Si le dicton mentionne « En mai fait ce qu’il te plaît »… ce dicton ne vaut pas pour les abeilles ! La ruche comptera bientôt entre 40 000 et 50 000 locataires.
Autant dire que l’organisation au sein de la colonie est de mise !



Zoom sur …

L’organisation de la colonie
les abeilles vont occuper plusieurs fonctions au sein de la ruche, passant ainsi de nettoyeuse à nourrice, de bâtisseuse à ventileuse ou encore de gardienne à butineuse.
L’abeille nettoyeuse : elle nettoie chaque alvéole de la ruche permettant ainsi un stockage propre et stérile du miel.
L’abeille nourrice : à partir du 5ème jour et jusqu’au 15ème jour l’abeille devient nourrice et sécrète de la nourriture permettant d’alimenter les larves. Durant cette période, elle prodiguera aux larves les soins nécessaires leur permettant une bonne évolution.
L’abeille bâtisseuse : Son rôle est de réaliser l’architecture des rayons de la ruche grâce à ses glandes cirières. C’est un travail long et minutieux réalisé de manière collégiale avec d’autres abeilles cirières…
L’abeille ventileuse : Elle transforme le nectar en miel grâce à un jeu de ventilation avec ses ailes…
L’abeille butineuse : C’est elle que l’on voit se promener de fleur en fleur et qui revient gorgée d’eau de pollen et de nectar à la ruche. Une butineuse peut effectuer jusqu’à une centaine de voyages par jour selon la proximité des fleurs. C’est une véritable ouvrière de la nature.

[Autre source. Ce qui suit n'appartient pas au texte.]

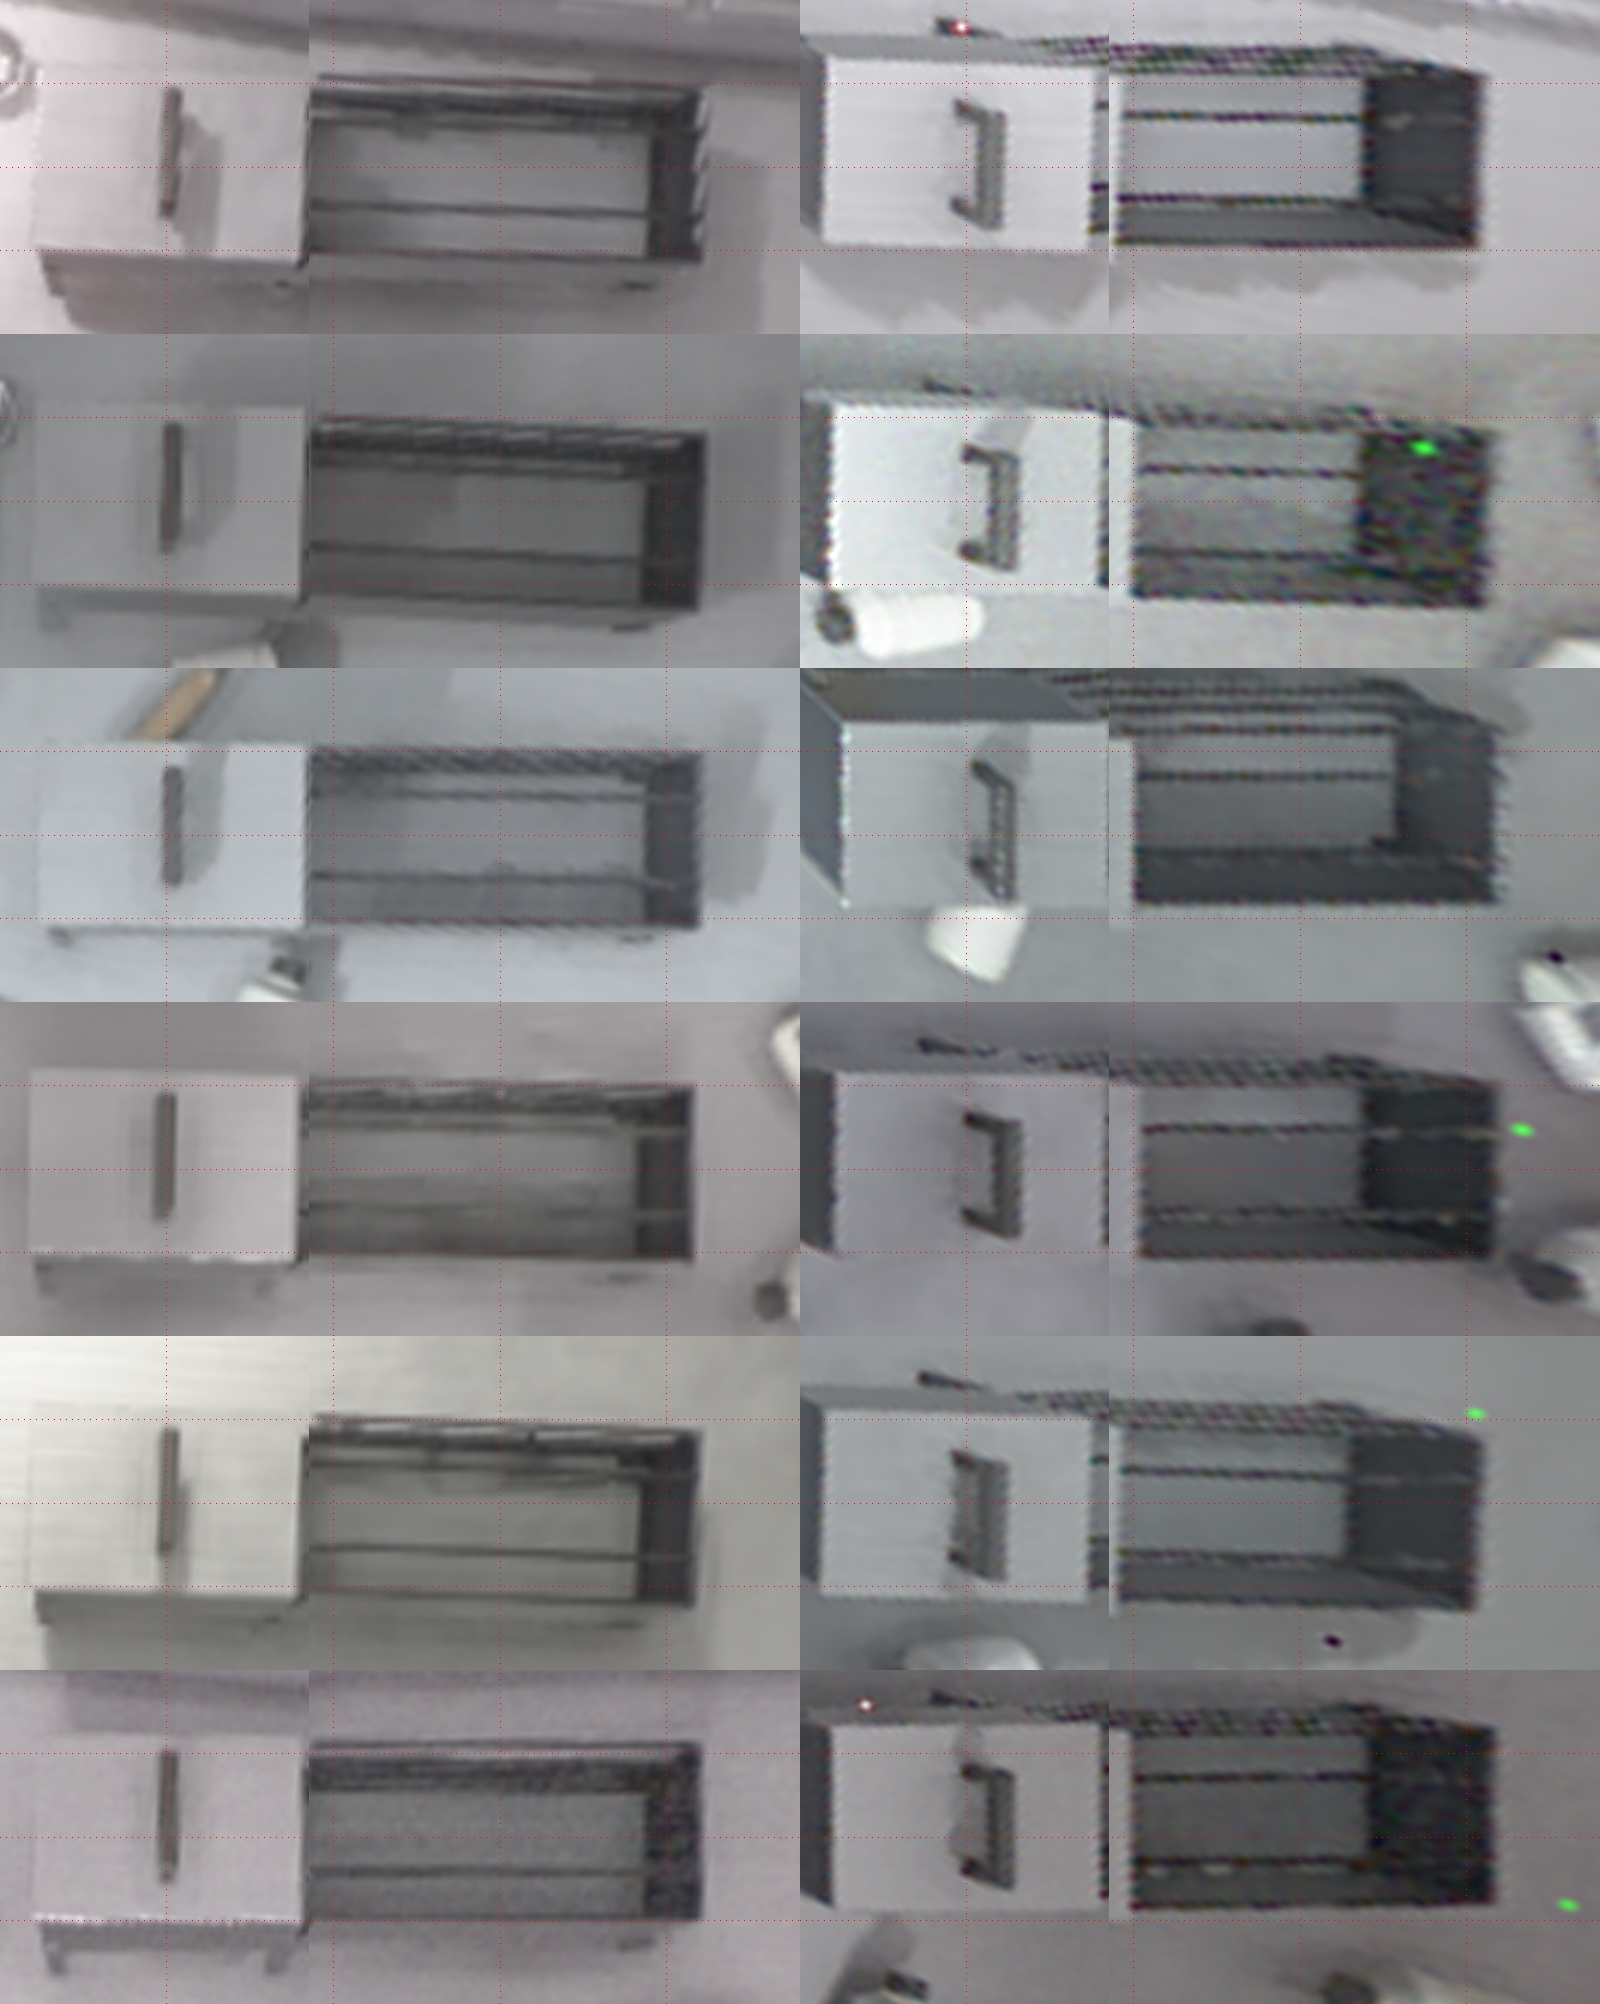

De son côté, l'apiculteur …
Pour l'apiculteur, mai est un mois de vigilance et d'anticipation pour éviter l’essaimage. Nous vous en avions parlé le mois dernier. En mai l’essaimage s’intensifie encore.
L’apiculteur devra intervenir rapidement pour éviter de perdre une partie de ses colonies.
Il installera volontiers de nouvelles hausses (cadres supérieurs ajoutés à la ruche) qui permettront aux abeilles d'avoir plus d'espace pour se développer.
Il peut aussi être amené à anticiper la division de ses colonies lorsque le manque de place se confirme, ce qui revient à reconstituer un essaimage au sein d'une nouvelle ruche.



Le Saviez – vous ?

En pleine activité, la température de la ruche peut grimper facilement jusque 30/35°. En effet lorsque les butineuses (près de 15 000) transportent du nectar vers la ruche, il faut compter près du double de jeunes abeilles (soit environ 30 000 abeilles) pour le transformer en miel.
Cette maturité du nectar, pour en faire du miel et l'eau qui en résulte nécessitent une température de 35°.
Il est donc important de faire attention à conserver cette température constante et d'intervenir en juste proportion pour éviter à la ruche de se refroidir.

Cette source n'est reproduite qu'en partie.